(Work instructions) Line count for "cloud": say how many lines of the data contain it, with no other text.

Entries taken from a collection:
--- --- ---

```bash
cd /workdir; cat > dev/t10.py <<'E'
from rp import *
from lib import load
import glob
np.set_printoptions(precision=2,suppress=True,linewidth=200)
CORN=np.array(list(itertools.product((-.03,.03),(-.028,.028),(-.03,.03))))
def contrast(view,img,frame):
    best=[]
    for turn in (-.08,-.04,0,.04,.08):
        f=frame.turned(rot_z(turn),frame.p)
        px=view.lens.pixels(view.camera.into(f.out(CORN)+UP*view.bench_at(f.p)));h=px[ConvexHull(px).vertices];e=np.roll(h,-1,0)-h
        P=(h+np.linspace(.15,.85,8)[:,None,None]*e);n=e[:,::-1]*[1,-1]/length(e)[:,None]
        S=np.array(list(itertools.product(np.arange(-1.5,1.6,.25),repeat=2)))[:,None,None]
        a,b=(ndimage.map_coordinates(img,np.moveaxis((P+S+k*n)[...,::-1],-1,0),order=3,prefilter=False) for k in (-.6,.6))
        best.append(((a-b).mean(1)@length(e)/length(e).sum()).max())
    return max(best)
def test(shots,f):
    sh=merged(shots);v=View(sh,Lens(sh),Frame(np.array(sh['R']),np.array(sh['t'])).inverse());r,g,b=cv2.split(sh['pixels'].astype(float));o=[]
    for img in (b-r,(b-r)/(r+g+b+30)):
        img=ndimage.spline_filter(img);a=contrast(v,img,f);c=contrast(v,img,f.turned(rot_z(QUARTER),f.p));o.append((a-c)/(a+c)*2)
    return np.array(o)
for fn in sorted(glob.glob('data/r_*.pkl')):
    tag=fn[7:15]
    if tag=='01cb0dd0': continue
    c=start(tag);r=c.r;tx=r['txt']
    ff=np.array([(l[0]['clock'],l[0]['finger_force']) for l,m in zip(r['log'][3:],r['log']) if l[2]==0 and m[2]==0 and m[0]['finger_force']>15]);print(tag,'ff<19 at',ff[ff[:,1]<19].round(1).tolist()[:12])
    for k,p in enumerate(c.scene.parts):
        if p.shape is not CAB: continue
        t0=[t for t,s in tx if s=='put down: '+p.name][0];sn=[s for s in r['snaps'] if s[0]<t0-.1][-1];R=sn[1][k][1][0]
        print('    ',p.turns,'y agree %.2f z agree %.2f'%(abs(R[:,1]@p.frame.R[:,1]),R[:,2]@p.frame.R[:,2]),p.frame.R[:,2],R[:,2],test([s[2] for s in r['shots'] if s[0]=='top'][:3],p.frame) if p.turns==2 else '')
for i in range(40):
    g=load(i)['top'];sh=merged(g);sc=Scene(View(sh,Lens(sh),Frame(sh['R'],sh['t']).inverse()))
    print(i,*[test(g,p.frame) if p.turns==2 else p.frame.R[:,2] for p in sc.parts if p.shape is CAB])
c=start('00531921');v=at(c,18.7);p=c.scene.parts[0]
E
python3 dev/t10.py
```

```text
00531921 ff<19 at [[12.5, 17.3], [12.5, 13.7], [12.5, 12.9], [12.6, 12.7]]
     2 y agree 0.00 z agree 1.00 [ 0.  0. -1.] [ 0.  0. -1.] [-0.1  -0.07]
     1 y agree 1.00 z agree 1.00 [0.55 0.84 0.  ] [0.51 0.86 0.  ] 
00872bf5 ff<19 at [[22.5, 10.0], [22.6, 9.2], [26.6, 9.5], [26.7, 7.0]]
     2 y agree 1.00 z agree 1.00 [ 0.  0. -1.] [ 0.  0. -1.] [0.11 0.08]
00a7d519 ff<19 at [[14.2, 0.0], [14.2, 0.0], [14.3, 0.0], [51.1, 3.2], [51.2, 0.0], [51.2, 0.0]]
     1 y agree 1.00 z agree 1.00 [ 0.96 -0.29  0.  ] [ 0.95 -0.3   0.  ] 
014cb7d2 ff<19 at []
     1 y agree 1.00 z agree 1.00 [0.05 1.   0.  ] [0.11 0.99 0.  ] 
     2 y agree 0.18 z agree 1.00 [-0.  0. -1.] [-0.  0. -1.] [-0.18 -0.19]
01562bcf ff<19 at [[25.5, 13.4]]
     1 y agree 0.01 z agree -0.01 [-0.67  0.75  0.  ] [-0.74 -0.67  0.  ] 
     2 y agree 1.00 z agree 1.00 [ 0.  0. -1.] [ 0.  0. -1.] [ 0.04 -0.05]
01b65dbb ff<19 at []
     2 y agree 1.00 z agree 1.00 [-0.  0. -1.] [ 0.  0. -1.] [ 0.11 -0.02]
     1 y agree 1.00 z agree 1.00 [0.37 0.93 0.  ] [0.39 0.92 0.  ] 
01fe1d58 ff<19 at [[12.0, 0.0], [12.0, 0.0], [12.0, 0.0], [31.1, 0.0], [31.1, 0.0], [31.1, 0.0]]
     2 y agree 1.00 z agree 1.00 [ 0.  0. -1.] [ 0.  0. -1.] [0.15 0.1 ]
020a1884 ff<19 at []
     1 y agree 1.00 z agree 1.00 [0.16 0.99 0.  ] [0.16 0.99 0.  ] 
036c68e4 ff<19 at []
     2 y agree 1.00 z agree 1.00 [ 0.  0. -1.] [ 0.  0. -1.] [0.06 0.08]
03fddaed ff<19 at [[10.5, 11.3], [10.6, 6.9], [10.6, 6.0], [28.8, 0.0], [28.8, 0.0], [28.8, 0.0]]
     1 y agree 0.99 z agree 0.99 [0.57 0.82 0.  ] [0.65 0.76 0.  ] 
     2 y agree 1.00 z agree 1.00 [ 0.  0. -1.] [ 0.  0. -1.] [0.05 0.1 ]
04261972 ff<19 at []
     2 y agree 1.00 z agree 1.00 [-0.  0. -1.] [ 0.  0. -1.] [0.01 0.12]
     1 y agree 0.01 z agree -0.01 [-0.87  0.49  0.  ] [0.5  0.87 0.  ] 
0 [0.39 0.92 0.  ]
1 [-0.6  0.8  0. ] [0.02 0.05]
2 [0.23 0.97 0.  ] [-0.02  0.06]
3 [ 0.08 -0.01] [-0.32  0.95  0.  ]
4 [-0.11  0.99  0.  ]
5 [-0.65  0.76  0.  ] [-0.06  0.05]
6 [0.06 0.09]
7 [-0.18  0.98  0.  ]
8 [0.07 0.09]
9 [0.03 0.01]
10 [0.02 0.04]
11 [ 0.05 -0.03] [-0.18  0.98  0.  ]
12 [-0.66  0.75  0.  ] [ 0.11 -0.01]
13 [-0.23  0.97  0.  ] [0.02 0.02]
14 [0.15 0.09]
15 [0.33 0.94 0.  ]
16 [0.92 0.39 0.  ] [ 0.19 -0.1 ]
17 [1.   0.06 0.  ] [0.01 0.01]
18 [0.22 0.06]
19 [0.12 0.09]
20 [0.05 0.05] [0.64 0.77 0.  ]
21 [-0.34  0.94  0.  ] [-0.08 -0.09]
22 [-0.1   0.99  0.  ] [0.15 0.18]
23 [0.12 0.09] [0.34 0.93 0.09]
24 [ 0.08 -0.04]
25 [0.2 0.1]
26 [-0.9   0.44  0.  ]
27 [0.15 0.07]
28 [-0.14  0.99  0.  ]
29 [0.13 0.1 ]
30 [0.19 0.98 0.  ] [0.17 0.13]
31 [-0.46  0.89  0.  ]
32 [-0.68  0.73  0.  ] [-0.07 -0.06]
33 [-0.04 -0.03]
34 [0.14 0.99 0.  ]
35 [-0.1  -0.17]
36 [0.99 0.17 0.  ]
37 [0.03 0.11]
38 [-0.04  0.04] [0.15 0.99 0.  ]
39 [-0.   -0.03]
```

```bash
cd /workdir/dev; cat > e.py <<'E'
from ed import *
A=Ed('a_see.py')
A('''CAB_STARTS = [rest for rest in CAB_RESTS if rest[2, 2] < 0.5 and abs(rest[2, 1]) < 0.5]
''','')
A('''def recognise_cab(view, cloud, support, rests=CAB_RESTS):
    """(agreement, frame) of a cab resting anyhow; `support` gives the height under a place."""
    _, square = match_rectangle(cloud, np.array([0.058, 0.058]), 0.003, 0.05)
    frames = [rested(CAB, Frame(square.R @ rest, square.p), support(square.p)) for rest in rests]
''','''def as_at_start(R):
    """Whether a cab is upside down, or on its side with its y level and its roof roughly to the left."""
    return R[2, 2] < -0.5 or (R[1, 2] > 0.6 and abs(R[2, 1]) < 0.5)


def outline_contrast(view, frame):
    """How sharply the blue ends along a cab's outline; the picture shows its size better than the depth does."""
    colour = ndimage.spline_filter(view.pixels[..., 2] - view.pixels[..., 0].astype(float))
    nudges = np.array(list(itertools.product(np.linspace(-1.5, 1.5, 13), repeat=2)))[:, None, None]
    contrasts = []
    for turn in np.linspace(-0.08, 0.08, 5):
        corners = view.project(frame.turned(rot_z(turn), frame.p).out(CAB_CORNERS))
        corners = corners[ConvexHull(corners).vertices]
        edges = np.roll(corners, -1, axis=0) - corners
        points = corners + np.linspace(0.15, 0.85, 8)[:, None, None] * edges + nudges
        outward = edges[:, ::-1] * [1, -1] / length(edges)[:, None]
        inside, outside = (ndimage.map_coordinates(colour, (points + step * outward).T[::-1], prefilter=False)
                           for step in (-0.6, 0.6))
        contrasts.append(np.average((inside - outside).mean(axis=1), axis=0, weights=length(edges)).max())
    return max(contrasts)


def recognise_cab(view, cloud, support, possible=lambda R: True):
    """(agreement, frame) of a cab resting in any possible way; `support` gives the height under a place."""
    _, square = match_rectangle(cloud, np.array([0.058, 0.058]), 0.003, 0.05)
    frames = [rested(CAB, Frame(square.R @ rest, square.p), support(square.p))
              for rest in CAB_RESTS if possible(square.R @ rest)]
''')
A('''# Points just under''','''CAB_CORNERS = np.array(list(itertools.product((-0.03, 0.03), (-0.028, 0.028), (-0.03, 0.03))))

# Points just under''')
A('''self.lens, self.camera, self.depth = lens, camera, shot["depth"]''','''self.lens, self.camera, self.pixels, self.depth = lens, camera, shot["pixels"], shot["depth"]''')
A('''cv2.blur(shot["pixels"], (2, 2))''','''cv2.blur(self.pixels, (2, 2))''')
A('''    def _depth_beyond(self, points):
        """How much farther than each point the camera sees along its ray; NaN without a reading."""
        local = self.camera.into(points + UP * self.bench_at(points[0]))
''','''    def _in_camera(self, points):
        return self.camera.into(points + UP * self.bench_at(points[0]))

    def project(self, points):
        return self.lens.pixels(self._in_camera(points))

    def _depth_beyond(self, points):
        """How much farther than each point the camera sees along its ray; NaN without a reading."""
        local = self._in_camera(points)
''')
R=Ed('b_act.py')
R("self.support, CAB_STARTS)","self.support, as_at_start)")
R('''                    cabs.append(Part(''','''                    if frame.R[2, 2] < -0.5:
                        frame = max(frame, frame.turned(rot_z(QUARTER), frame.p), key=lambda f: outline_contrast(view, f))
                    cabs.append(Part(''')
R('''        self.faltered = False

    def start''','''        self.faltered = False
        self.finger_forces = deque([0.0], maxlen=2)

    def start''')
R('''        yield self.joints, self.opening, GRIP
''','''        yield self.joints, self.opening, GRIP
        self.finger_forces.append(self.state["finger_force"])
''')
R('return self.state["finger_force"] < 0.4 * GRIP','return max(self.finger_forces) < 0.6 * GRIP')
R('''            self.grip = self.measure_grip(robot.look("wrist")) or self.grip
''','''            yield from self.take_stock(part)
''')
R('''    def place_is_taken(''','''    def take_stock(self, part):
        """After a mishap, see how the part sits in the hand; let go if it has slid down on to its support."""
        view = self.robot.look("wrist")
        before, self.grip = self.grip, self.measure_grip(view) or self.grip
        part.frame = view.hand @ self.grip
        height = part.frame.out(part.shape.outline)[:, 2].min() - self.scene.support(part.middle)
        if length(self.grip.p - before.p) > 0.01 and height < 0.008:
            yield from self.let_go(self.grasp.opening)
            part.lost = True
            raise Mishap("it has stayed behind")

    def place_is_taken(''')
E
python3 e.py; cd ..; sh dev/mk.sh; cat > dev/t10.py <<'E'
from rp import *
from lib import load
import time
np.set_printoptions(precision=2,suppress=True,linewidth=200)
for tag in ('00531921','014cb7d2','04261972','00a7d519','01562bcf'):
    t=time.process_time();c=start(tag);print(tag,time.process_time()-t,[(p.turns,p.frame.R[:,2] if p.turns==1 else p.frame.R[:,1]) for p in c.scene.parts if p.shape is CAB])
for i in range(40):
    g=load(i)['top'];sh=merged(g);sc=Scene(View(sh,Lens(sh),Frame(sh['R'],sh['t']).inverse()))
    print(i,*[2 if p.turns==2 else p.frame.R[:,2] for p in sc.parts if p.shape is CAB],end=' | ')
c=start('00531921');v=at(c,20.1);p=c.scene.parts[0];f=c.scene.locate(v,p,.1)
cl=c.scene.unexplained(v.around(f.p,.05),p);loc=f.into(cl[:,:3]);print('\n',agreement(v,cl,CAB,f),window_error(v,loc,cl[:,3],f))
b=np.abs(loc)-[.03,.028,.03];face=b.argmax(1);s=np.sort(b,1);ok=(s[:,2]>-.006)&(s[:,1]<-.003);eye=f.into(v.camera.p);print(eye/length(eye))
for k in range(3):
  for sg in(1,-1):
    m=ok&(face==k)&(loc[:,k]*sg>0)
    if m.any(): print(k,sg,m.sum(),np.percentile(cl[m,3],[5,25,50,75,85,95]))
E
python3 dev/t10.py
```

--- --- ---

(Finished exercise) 4